Attorney General for England and Wales Advocate General for Northern Ireland
- In office 9 July 2018 – 13 February 2020
- Prime Minister: Theresa May Boris Johnson
- Preceded by: Jeremy Wright
- Succeeded by: Suella Braverman

Member of Parliament for Torridge and Tavistock Torridge and West Devon (2005–2024)
- Incumbent
- Assumed office 5 May 2005
- Preceded by: John Burnett
- Majority: 3,950 (7.8%)

Personal details
- Born: Charles Geoffrey Cox 30 April 1960 (age 66) Wroughton, Wiltshire, England
- Party: Conservative
- Spouse: Jeanie MacDonald ​(m. 1985)​
- Children: 3
- Education: Downing College, Cambridge
- Website: www.geoffreycox.co.uk

= Geoffrey Cox (British politician) =

British politician (born 1960)

Sir Charles Geoffrey Cox (born 30 April 1960) is a British Conservative Party politician and barrister.
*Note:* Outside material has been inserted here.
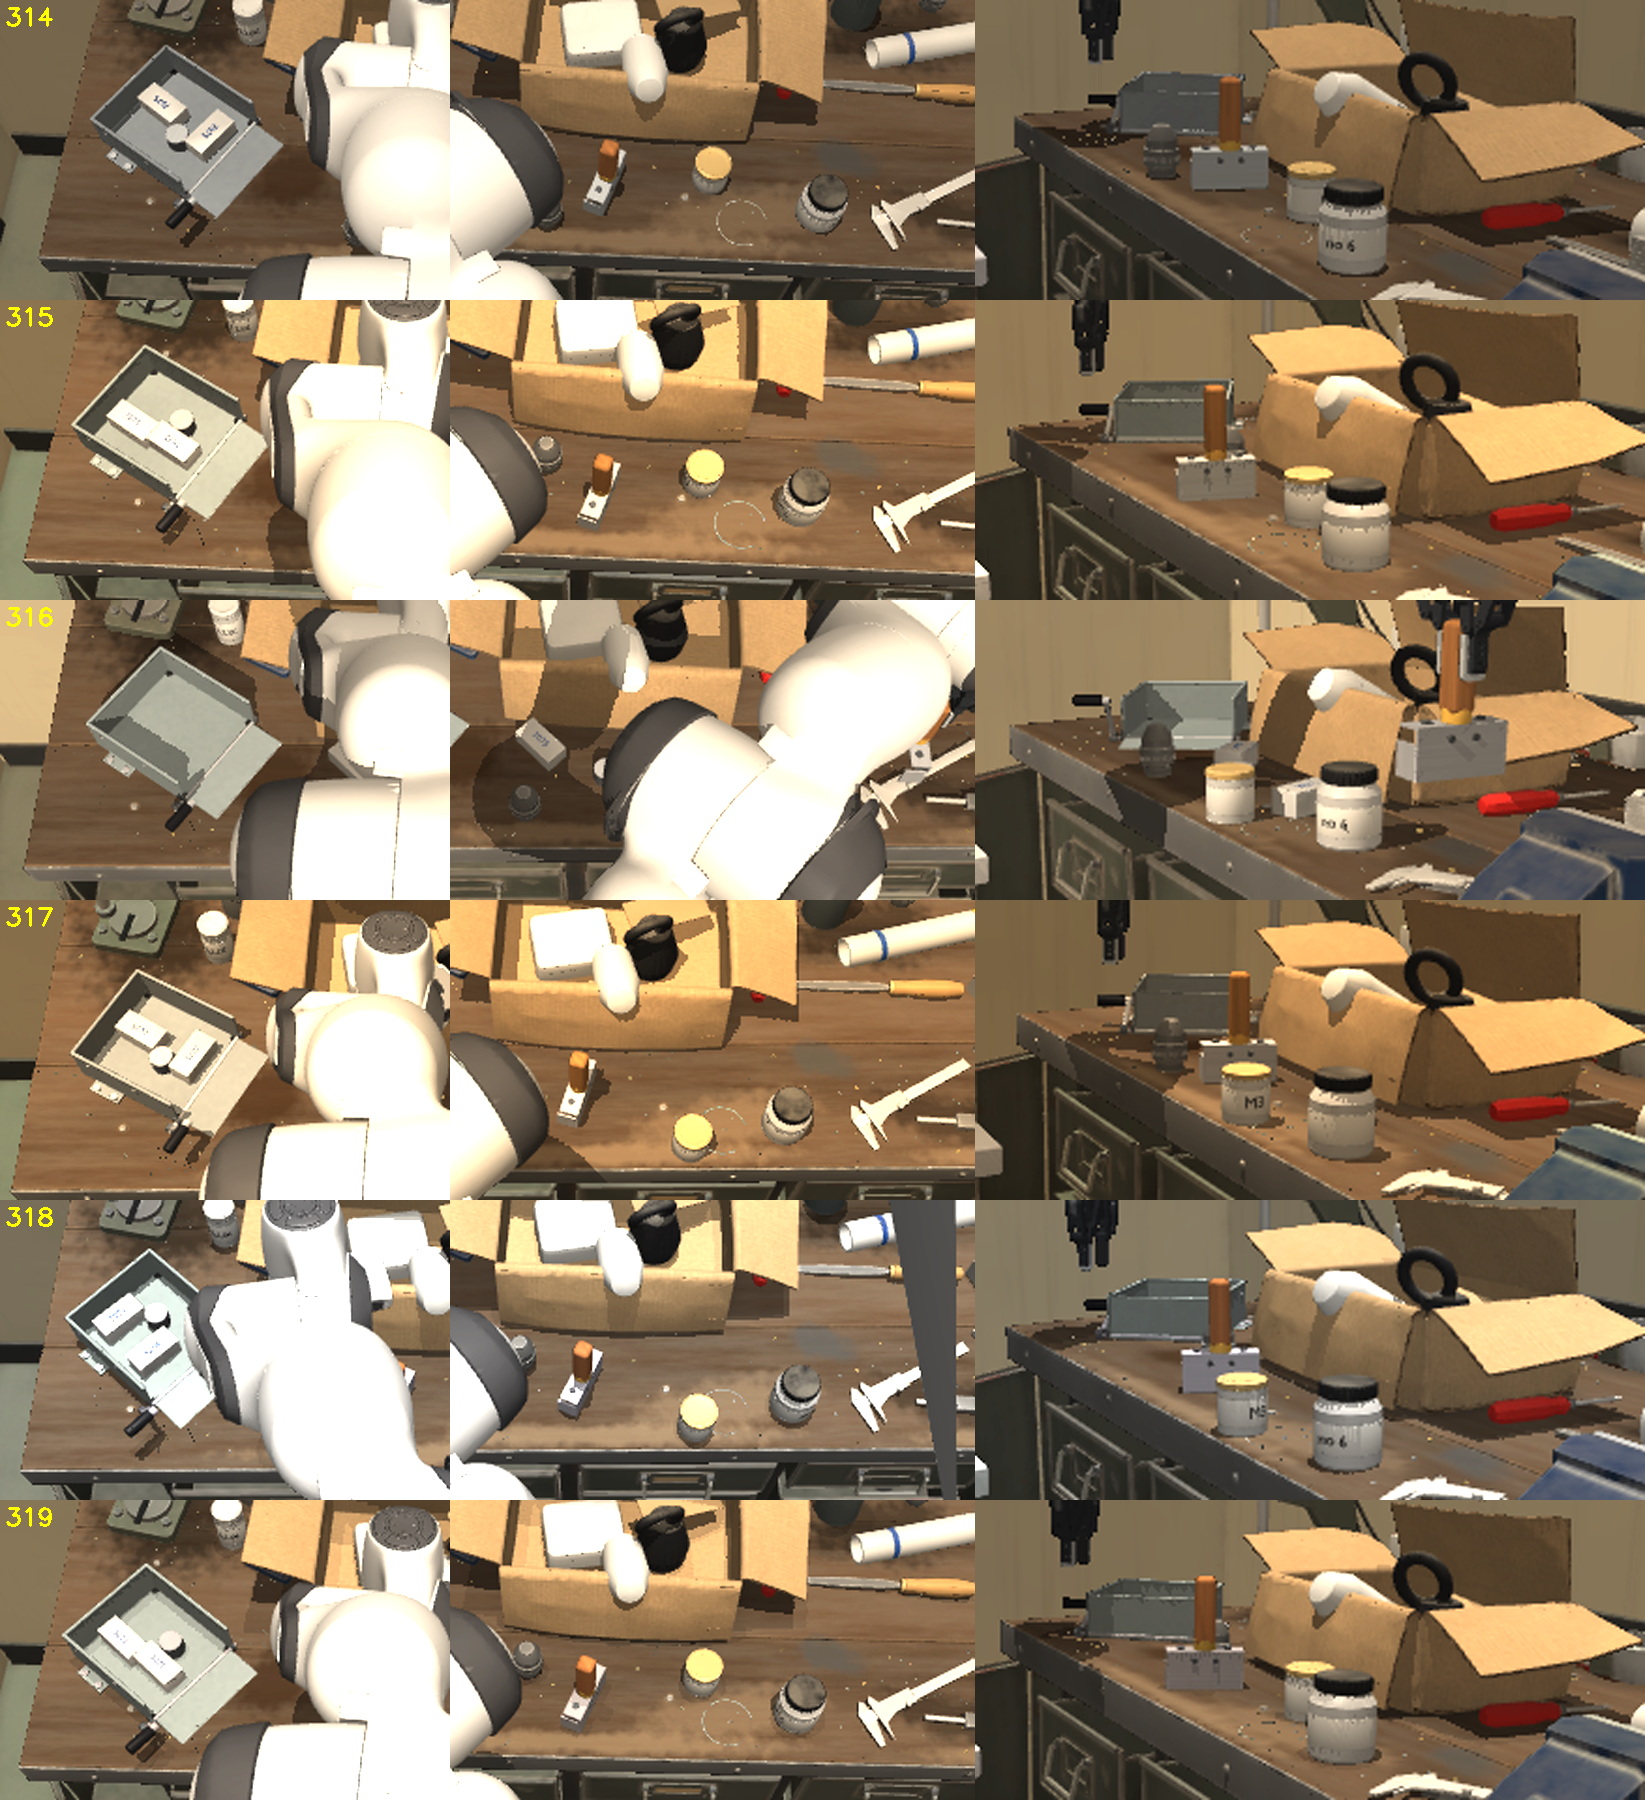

He has been the member of parliament (MP) for Torridge and Tavistock, previously Torridge and West Devon, since 2005. Cox worked as a barrister from 1982 onwards and was appointed a Queen's Counsel in 2003, two years before his election to Parliament. He served as Attorney General for England and Wales and Advocate General for Northern Ireland under Theresa May and Boris Johnson from 2018 to 2020.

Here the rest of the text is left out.